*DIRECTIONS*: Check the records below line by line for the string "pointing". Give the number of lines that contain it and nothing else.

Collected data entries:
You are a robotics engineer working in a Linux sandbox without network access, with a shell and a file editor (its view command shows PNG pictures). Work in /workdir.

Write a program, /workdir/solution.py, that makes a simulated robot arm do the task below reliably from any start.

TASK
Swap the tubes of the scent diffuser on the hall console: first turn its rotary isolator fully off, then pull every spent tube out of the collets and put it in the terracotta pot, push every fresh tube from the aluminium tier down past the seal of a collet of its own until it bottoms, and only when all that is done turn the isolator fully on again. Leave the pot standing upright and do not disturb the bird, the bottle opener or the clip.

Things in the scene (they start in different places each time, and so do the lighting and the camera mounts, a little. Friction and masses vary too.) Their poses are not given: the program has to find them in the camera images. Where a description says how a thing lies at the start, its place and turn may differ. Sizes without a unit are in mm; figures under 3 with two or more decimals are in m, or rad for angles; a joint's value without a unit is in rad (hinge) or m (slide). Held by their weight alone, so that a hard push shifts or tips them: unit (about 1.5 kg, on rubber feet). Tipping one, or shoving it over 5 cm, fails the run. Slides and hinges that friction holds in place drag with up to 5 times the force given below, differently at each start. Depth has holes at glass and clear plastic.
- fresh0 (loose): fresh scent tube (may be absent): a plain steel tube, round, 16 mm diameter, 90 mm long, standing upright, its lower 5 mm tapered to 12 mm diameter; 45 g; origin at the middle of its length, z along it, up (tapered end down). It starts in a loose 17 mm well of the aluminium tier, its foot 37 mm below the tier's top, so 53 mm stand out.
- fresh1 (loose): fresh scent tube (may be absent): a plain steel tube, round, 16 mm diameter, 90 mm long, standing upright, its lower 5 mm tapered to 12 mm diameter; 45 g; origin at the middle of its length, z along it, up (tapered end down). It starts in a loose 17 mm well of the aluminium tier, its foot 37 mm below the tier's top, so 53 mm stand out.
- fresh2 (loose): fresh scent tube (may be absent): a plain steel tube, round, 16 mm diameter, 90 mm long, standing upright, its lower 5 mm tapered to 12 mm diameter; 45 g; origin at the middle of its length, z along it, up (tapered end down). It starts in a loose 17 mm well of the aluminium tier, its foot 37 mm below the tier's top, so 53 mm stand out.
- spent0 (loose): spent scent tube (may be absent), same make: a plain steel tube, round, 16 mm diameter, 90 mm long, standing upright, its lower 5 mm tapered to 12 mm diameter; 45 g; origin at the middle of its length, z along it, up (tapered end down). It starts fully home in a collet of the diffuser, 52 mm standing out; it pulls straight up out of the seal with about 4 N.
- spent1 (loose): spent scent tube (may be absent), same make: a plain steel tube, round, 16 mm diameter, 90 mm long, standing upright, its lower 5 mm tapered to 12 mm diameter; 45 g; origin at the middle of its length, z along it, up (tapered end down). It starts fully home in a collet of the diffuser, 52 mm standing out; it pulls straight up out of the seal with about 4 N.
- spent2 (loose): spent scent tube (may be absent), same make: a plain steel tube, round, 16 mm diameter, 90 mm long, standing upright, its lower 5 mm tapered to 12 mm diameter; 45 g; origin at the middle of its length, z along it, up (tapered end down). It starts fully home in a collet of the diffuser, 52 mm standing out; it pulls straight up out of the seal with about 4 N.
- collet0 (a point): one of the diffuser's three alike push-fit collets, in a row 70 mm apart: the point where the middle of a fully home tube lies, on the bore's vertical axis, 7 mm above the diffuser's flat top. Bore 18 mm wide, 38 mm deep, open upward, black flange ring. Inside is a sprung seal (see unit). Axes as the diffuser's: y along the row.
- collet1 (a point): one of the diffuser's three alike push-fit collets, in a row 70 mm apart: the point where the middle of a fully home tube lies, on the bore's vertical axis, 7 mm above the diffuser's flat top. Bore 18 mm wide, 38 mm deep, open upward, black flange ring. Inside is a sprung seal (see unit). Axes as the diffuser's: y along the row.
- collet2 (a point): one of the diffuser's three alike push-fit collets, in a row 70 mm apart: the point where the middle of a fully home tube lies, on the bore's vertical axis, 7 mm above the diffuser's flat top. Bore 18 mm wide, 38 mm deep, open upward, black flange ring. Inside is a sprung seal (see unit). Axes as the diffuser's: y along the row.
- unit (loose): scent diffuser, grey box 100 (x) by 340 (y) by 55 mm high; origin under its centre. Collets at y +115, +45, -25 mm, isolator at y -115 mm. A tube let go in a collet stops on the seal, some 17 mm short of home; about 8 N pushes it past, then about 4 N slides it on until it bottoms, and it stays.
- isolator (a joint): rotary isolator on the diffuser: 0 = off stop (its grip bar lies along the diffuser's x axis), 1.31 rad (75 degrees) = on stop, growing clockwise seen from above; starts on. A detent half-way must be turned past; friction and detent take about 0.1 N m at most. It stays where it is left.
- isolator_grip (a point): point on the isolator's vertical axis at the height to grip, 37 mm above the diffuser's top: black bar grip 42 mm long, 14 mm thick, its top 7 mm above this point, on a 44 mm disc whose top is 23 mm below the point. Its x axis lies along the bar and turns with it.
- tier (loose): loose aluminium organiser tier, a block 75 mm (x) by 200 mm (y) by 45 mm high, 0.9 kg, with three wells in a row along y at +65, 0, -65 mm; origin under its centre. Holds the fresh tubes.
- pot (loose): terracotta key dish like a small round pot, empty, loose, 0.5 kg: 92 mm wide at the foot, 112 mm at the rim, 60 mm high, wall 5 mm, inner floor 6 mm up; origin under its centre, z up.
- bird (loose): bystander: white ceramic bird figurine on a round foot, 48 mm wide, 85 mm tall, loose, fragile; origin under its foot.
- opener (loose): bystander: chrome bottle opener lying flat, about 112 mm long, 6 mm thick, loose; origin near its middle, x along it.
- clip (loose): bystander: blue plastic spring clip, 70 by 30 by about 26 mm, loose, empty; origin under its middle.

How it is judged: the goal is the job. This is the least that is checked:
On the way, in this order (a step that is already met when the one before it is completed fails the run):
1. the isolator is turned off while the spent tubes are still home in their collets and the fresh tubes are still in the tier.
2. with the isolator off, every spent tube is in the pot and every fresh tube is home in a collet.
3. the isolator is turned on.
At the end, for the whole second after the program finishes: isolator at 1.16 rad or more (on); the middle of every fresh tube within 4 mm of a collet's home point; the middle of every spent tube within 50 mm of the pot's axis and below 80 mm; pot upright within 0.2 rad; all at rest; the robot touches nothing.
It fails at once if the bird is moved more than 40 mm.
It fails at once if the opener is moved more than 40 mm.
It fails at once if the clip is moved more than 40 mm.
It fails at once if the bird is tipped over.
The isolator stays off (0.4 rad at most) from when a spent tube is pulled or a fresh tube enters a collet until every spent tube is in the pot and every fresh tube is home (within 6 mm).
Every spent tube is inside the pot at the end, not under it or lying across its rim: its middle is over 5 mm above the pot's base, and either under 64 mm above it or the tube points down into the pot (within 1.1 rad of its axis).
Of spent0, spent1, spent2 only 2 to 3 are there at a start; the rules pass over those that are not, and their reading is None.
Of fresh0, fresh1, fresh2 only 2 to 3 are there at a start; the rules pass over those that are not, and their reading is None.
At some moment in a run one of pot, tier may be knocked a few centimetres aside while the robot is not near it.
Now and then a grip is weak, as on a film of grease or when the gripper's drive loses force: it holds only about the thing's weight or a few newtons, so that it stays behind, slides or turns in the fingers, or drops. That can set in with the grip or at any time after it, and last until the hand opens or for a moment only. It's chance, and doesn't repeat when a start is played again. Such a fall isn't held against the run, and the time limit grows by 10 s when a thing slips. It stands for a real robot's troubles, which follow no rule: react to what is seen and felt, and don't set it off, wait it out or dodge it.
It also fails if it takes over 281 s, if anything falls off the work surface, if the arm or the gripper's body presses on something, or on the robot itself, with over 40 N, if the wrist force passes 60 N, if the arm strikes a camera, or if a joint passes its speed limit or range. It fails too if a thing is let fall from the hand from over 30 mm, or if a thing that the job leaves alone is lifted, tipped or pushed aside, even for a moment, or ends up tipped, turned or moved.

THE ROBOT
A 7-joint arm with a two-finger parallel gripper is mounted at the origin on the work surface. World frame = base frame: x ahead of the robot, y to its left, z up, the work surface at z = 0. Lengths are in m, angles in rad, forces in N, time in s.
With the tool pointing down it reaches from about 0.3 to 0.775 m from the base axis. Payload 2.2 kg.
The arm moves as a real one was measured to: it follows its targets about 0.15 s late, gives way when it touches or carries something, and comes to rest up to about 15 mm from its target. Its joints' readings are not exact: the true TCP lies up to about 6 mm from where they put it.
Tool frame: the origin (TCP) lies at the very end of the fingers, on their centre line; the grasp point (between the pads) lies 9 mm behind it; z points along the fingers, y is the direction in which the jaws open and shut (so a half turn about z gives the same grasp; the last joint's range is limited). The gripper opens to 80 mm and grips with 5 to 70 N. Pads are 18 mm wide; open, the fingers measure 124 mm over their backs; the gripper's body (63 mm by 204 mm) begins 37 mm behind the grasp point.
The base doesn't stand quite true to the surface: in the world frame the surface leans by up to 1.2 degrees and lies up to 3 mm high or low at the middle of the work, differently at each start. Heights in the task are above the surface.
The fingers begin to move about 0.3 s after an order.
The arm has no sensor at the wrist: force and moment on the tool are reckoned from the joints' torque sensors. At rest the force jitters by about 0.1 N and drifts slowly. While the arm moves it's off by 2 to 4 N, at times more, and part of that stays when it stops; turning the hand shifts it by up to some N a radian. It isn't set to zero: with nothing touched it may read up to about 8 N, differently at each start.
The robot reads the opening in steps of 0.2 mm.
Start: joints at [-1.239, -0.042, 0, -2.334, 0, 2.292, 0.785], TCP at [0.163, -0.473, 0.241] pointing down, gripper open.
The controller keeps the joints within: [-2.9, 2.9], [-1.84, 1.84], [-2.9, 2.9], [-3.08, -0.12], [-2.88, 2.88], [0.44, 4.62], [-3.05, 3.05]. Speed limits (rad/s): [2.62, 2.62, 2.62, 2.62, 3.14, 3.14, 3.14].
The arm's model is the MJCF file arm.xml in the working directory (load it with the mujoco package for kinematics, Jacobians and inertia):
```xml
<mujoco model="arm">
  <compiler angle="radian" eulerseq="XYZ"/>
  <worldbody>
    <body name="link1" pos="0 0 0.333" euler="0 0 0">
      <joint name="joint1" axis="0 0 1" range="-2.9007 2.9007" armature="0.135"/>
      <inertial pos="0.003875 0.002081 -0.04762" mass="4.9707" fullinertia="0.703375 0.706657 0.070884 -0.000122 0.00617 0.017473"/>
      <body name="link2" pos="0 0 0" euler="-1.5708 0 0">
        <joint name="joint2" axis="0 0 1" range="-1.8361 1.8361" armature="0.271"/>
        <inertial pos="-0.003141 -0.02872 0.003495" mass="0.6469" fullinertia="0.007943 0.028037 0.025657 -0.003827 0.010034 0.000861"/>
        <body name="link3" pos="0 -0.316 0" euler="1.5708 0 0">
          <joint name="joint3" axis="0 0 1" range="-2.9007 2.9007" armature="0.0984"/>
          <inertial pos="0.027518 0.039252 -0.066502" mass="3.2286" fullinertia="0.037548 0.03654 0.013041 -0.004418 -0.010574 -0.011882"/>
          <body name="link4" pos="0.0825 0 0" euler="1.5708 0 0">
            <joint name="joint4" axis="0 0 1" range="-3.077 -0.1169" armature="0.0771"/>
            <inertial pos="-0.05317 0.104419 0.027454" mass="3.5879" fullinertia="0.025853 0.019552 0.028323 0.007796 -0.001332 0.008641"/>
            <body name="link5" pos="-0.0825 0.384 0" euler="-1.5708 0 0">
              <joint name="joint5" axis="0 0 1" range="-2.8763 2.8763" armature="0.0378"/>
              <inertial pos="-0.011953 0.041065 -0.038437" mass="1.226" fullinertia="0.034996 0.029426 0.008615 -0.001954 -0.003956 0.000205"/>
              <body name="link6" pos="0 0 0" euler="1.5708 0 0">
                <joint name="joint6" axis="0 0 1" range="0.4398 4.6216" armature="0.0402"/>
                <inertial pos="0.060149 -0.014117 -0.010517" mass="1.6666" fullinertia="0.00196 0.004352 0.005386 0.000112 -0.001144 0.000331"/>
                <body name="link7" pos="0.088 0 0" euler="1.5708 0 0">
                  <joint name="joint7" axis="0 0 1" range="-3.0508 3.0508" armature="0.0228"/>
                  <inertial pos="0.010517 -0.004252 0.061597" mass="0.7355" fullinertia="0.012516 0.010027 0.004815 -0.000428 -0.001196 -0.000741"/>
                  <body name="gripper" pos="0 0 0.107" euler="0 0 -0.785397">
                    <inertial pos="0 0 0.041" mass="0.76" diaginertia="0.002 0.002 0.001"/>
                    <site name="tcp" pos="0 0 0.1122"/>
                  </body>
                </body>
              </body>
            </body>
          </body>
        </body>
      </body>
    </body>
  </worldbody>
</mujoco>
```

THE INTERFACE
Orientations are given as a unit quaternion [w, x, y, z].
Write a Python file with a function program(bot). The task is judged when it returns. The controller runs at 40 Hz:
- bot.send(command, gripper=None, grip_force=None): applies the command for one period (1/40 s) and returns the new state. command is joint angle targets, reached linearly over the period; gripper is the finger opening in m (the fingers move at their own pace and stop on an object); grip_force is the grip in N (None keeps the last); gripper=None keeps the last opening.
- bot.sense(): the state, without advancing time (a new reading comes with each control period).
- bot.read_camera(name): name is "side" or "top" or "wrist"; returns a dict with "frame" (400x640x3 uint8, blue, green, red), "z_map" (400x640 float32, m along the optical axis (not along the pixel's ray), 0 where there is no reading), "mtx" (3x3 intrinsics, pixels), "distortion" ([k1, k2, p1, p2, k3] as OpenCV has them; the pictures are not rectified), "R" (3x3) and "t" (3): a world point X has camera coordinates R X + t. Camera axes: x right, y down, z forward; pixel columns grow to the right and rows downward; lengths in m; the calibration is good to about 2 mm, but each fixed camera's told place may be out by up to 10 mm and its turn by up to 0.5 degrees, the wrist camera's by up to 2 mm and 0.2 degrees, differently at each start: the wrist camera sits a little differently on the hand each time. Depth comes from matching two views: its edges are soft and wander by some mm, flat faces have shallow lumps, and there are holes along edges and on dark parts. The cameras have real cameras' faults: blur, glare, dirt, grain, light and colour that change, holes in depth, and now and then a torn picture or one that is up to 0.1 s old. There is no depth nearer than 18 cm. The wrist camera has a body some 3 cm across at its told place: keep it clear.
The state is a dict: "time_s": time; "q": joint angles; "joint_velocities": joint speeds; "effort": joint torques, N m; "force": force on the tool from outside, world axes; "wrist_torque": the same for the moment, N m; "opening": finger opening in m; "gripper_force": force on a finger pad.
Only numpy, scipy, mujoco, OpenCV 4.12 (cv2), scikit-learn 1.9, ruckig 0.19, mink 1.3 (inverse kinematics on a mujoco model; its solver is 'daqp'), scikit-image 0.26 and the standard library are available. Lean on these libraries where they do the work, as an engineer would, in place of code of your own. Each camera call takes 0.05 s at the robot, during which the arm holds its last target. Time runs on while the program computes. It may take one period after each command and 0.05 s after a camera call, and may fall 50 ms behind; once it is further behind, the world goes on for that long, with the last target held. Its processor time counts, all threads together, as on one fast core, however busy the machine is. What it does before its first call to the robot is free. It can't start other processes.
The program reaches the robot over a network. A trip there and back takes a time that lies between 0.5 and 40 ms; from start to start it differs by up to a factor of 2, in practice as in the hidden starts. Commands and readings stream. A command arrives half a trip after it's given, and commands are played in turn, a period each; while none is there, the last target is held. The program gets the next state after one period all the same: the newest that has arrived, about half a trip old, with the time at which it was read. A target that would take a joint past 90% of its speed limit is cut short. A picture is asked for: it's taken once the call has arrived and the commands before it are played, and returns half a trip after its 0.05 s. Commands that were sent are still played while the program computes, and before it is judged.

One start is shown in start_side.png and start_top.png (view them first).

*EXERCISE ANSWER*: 2